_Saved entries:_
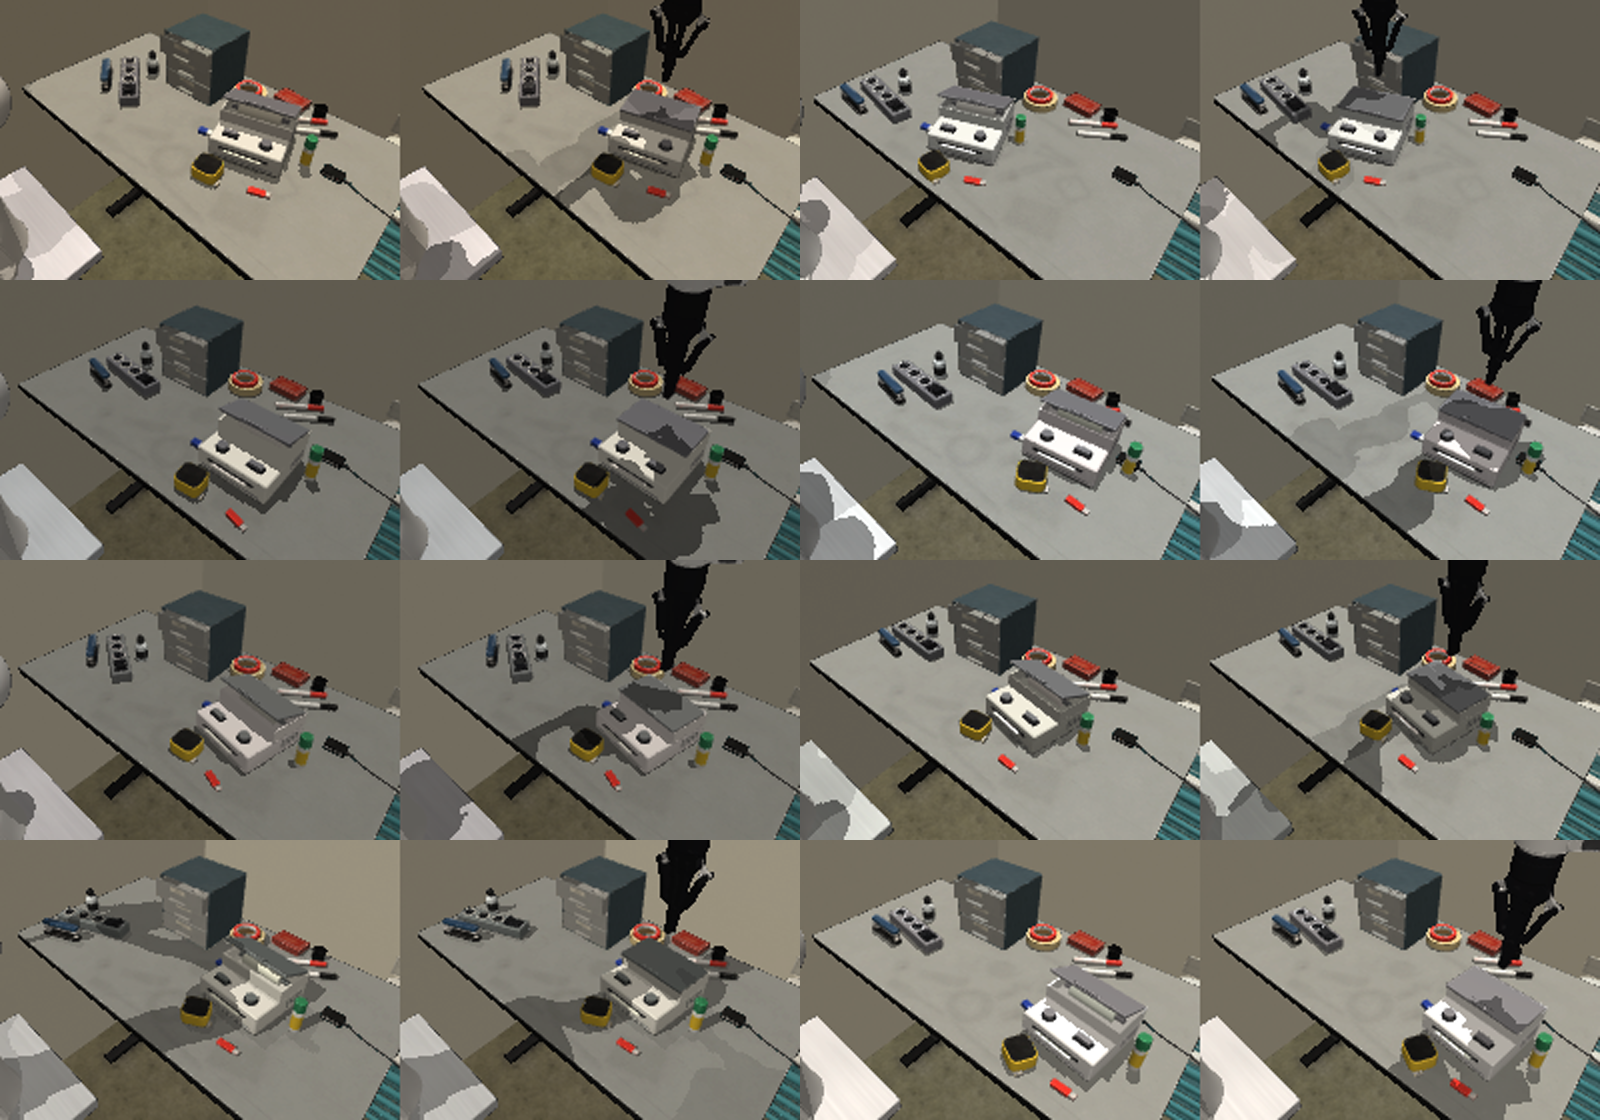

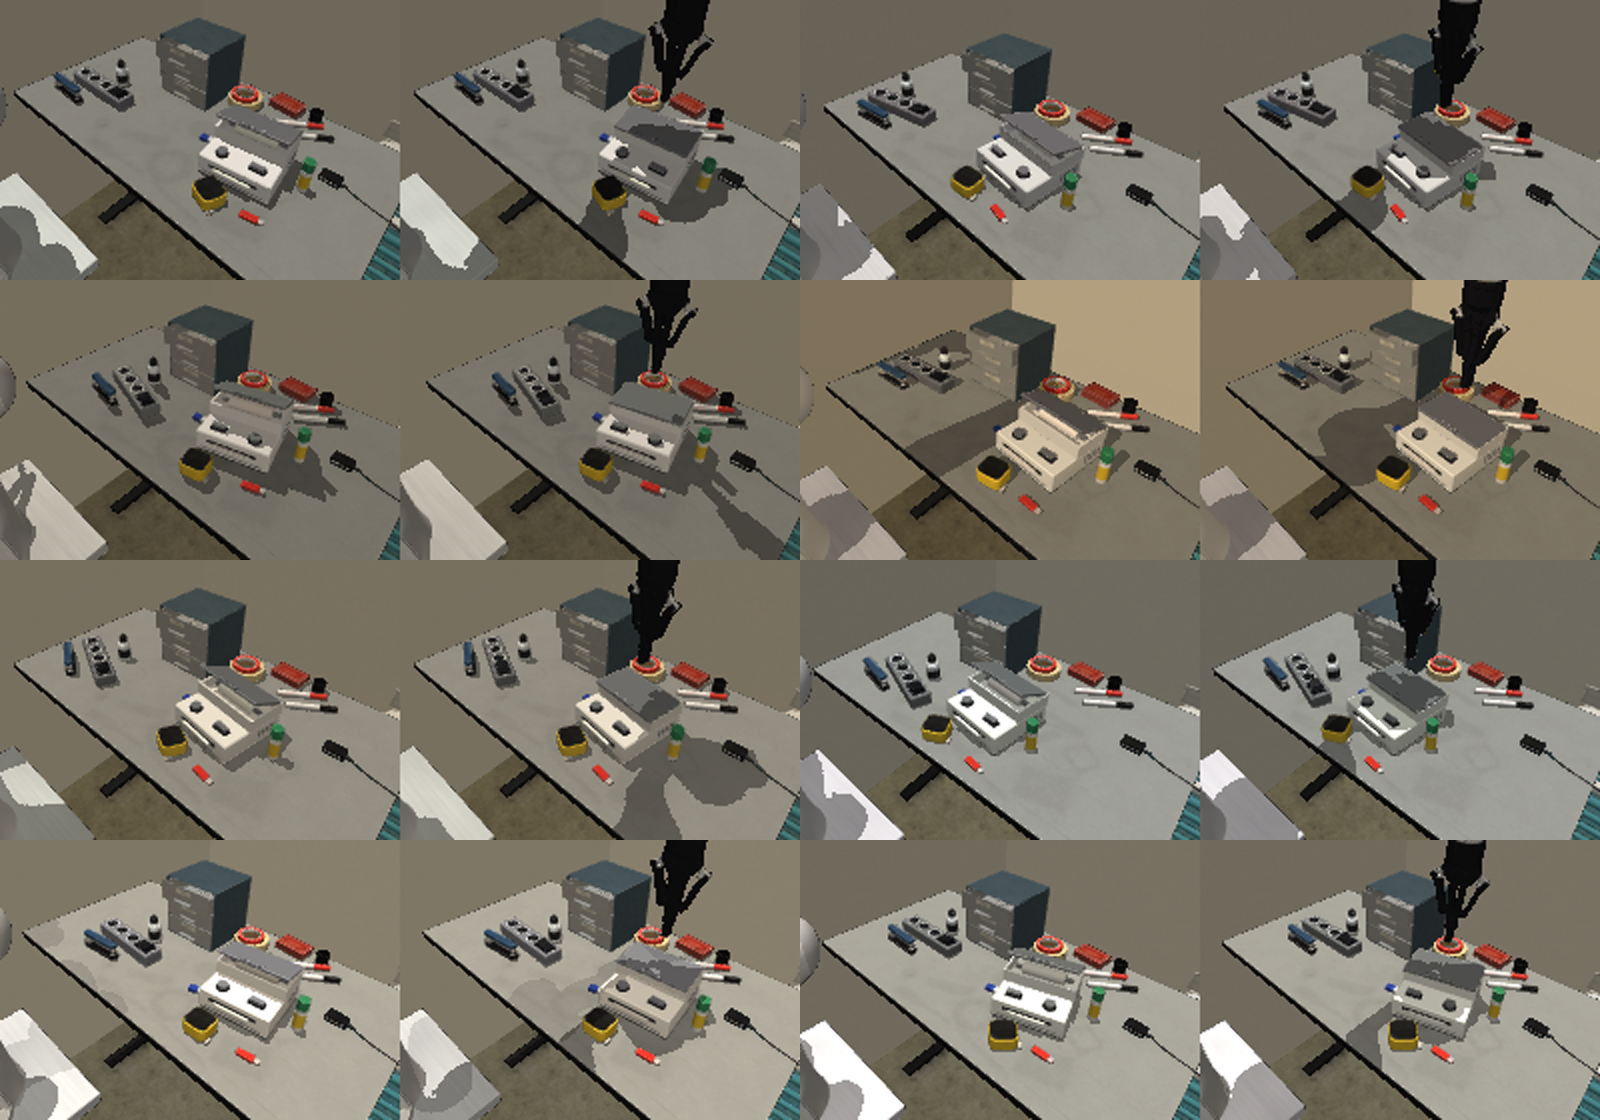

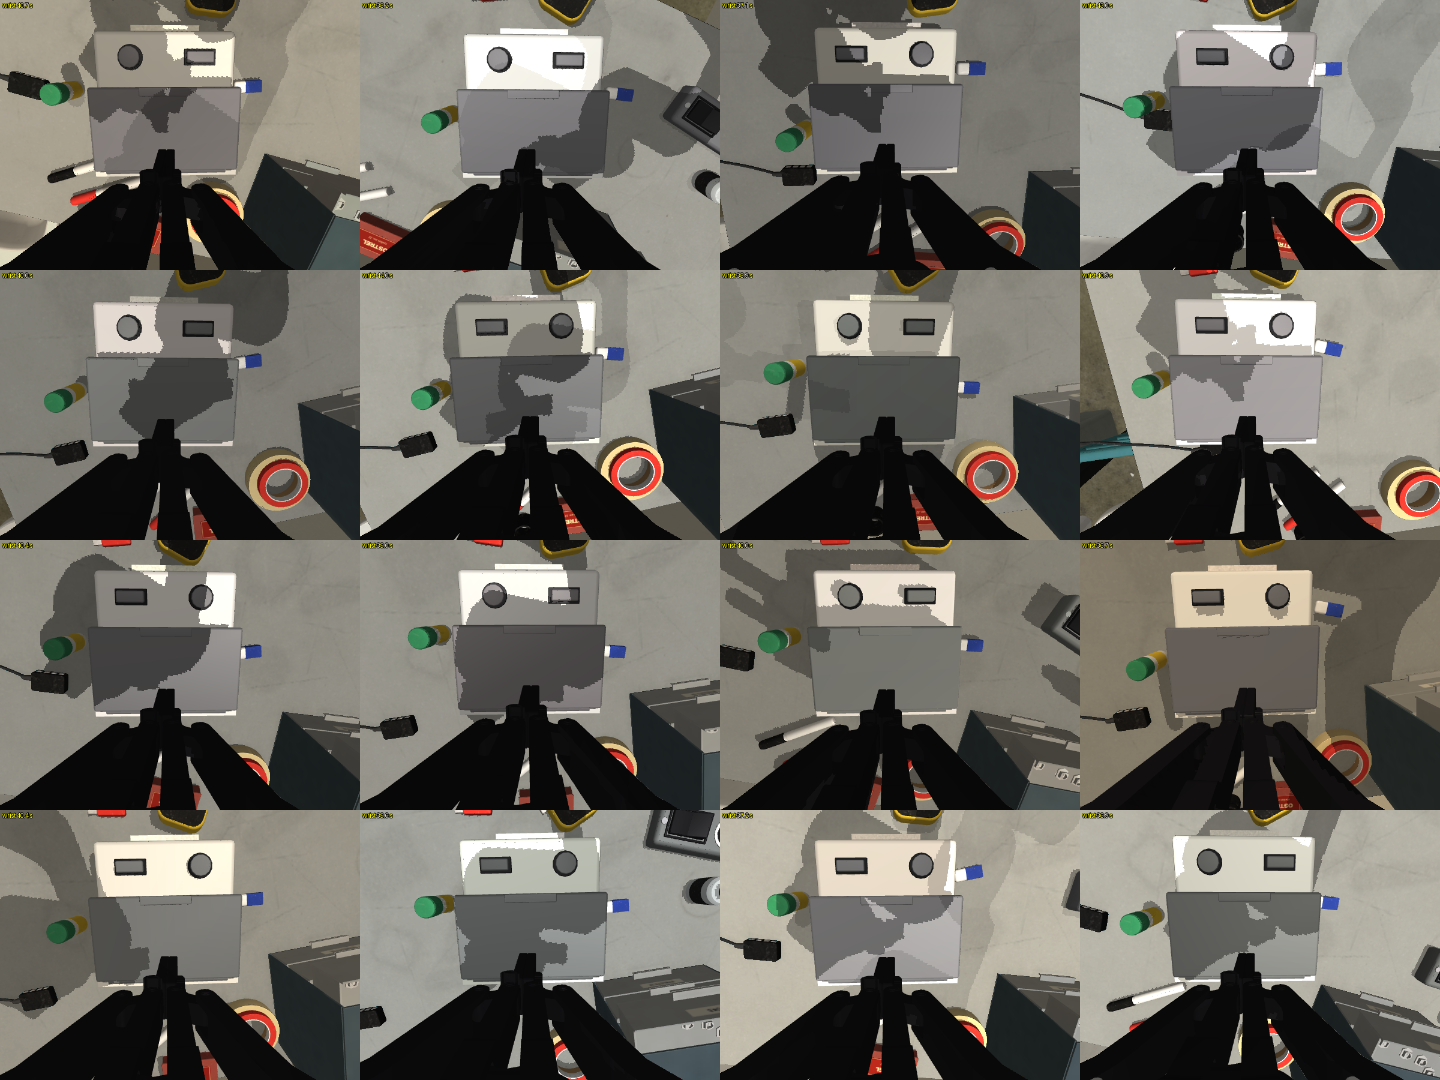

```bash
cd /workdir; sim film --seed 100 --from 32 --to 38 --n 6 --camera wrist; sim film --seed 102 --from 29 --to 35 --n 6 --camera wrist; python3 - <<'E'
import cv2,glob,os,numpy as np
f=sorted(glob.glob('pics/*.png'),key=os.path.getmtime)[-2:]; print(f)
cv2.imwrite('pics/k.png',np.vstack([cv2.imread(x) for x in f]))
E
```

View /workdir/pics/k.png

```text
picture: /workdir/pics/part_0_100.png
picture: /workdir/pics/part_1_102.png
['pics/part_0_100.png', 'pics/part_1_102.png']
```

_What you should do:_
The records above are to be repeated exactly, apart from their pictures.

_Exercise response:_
```bash
cd /workdir; sim film --seed 100 --from 32 --to 38 --n 6 --camera wrist; sim film --seed 102 --from 29 --to 35 --n 6 --camera wrist; python3 - <<'E'
import cv2,glob,os,numpy as np
f=sorted(glob.glob('pics/*.png'),key=os.path.getmtime)[-2:]; print(f)
cv2.imwrite('pics/k.png',np.vstack([cv2.imread(x) for x in f]))
E
```

View /workdir/pics/k.png

```text
picture: /workdir/pics/part_0_100.png
picture: /workdir/pics/part_1_102.png
['pics/part_0_100.png', 'pics/part_1_102.png']
```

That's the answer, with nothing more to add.